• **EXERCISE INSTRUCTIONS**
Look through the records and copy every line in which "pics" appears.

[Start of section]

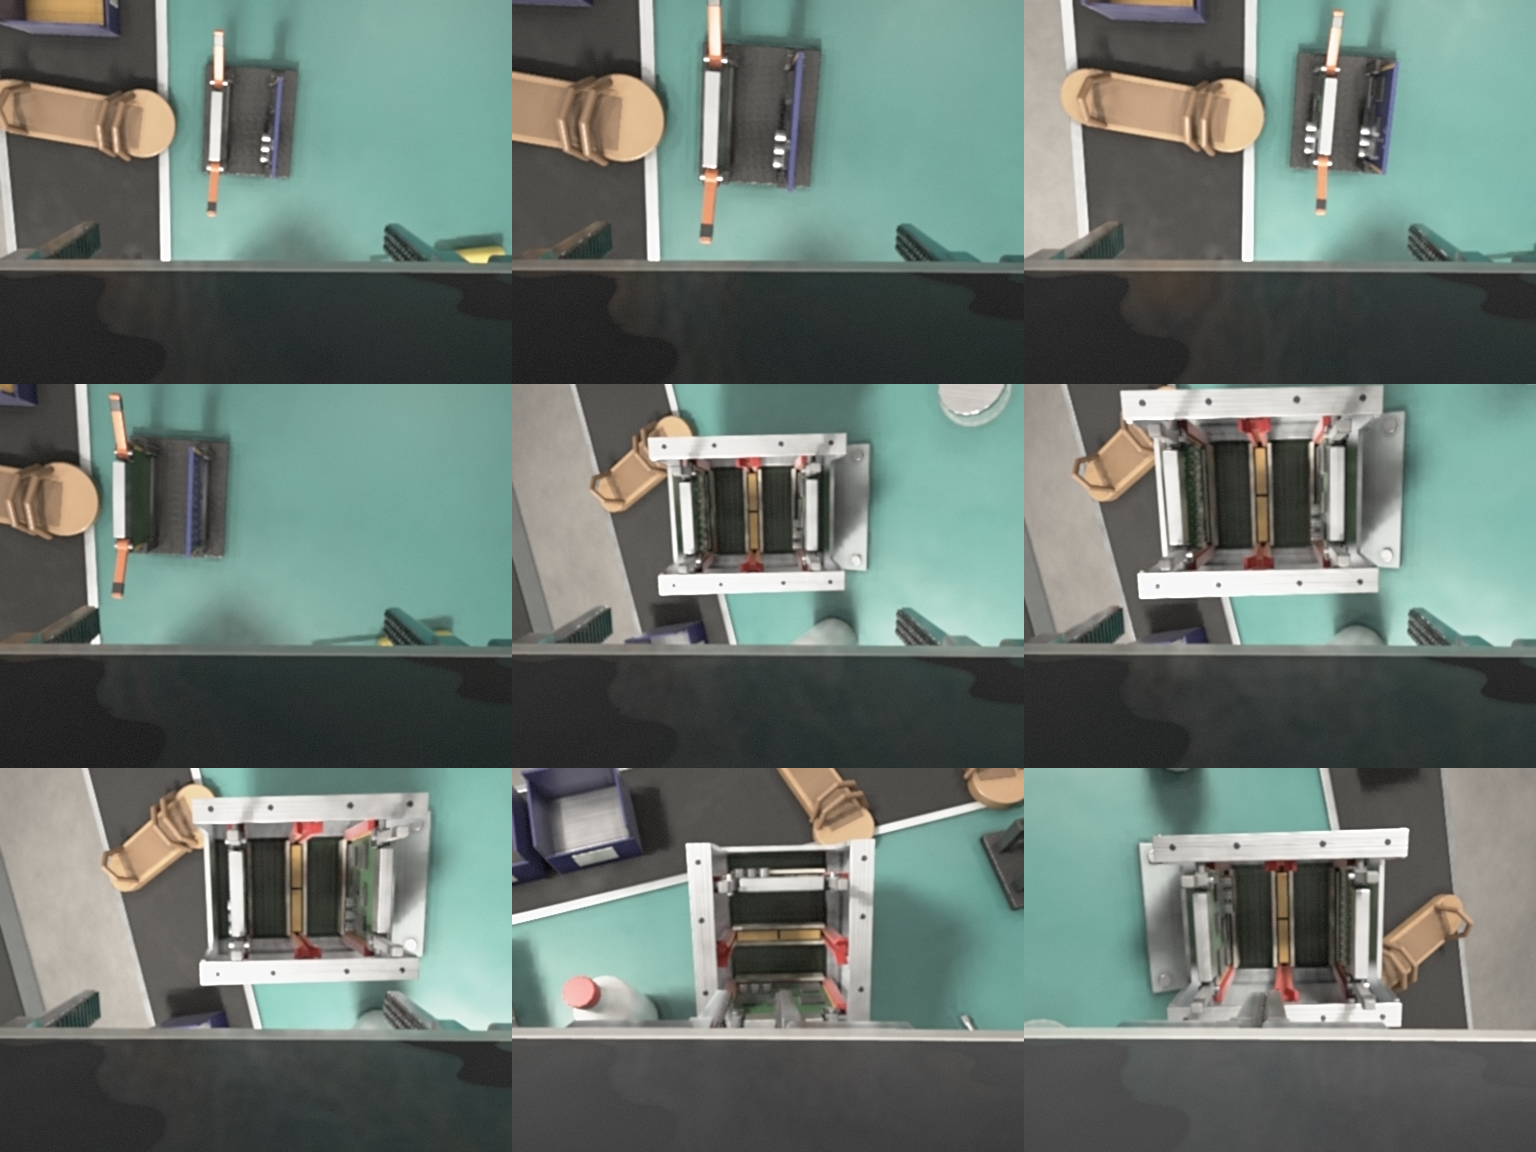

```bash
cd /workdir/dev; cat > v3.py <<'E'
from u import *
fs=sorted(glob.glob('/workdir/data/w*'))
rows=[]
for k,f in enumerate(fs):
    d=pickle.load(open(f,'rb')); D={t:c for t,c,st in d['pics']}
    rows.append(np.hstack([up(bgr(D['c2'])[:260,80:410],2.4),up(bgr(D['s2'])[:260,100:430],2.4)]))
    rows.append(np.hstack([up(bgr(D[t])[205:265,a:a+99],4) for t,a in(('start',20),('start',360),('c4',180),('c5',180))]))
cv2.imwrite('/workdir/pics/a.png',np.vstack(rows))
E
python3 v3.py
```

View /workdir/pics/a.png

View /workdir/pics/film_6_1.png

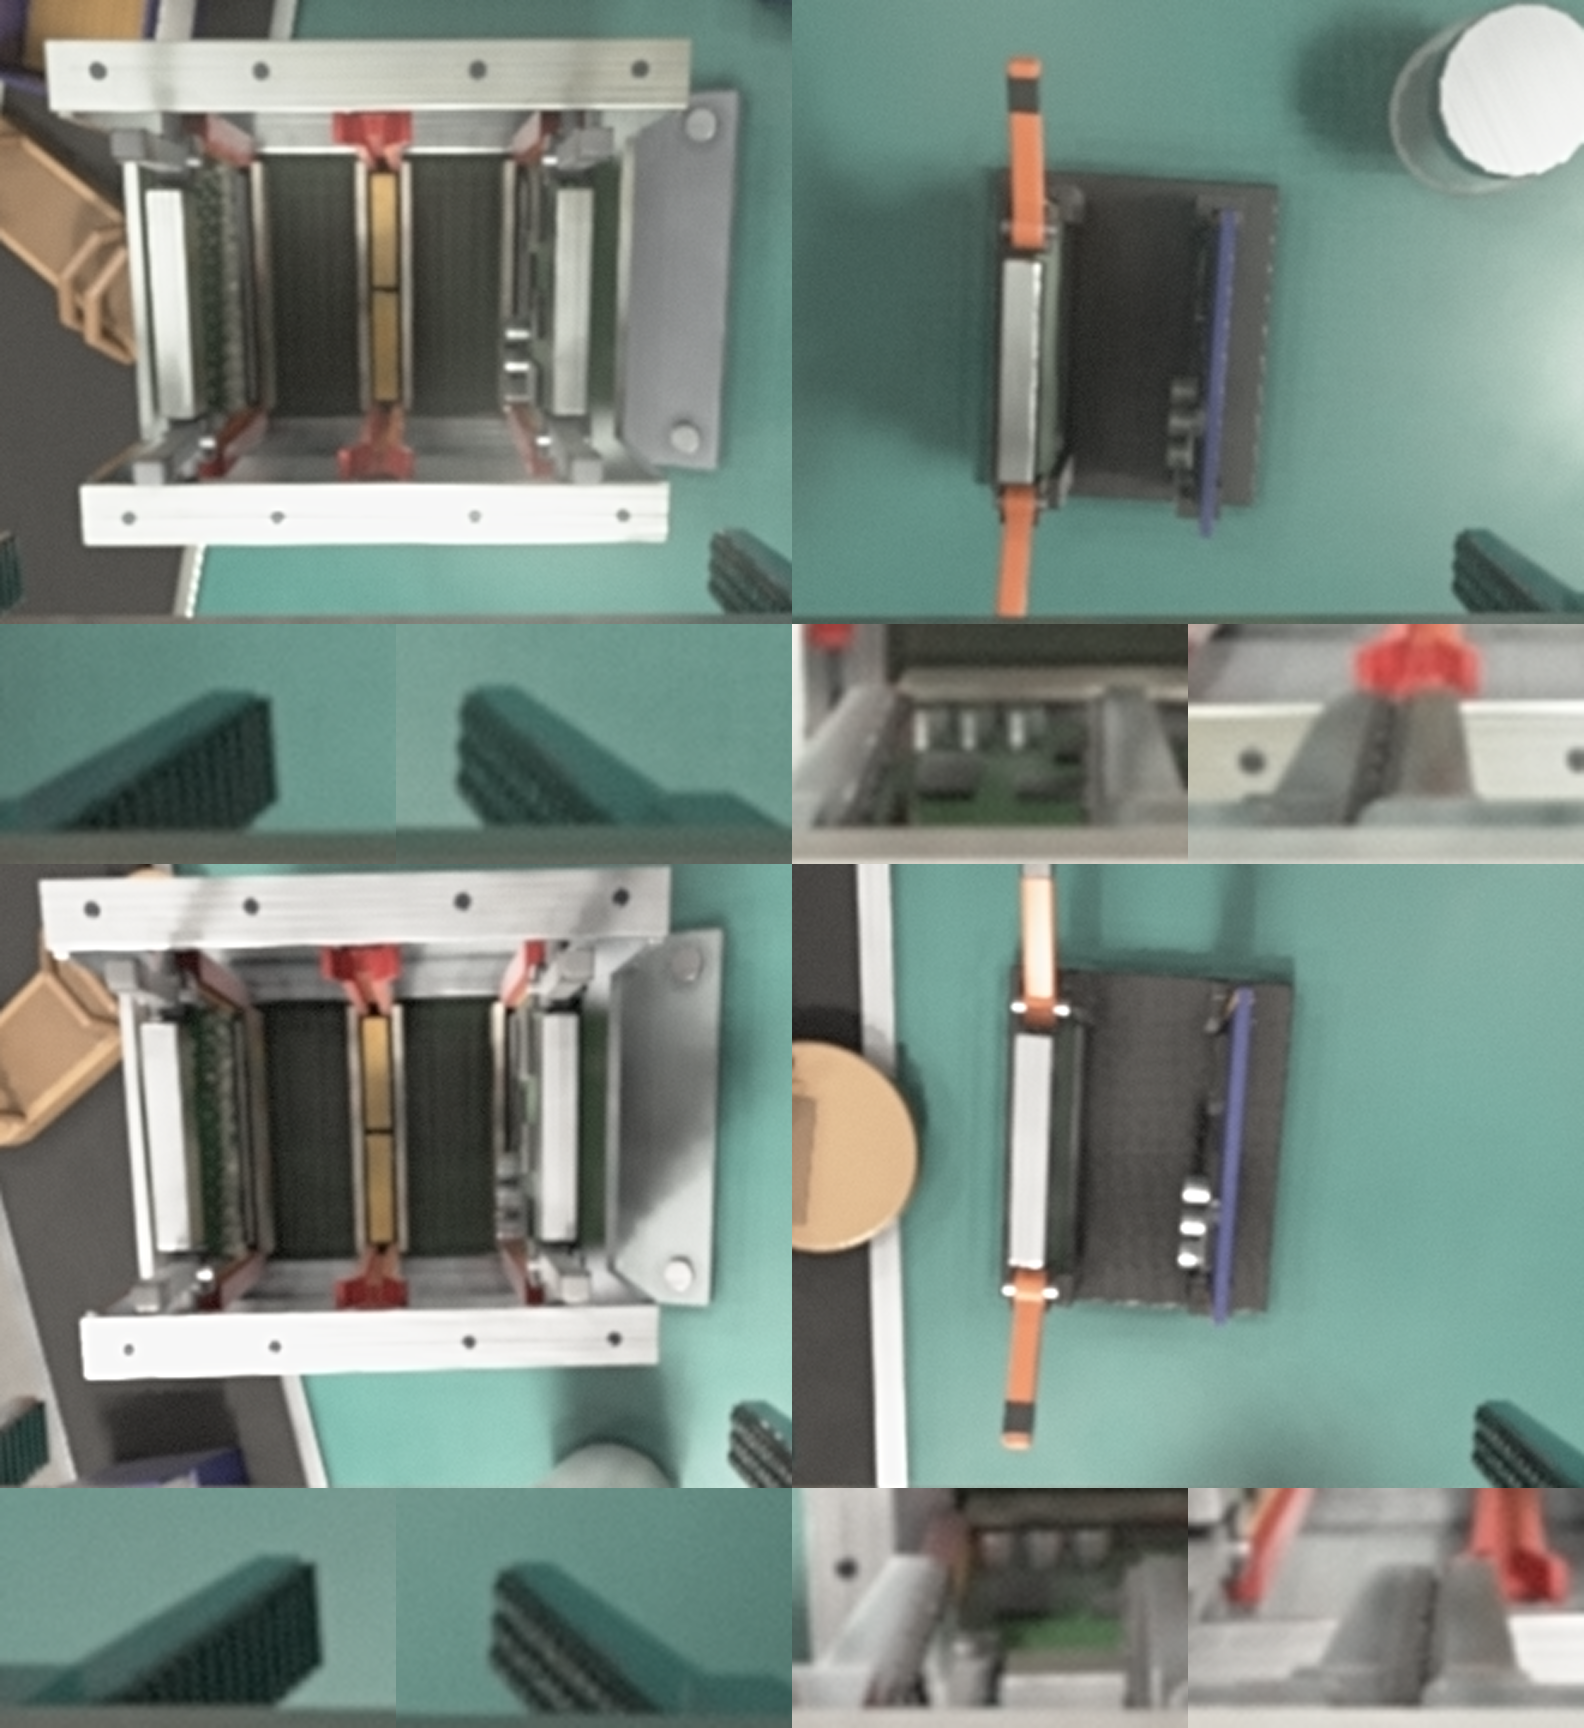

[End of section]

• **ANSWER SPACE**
    d=pickle.load(open(f,'rb')); D={t:c for t,c,st in d['pics']}
cv2.imwrite('/workdir/pics/a.png',np.vstack(rows))
View /workdir/pics/a.png
View /workdir/pics/film_6_1.png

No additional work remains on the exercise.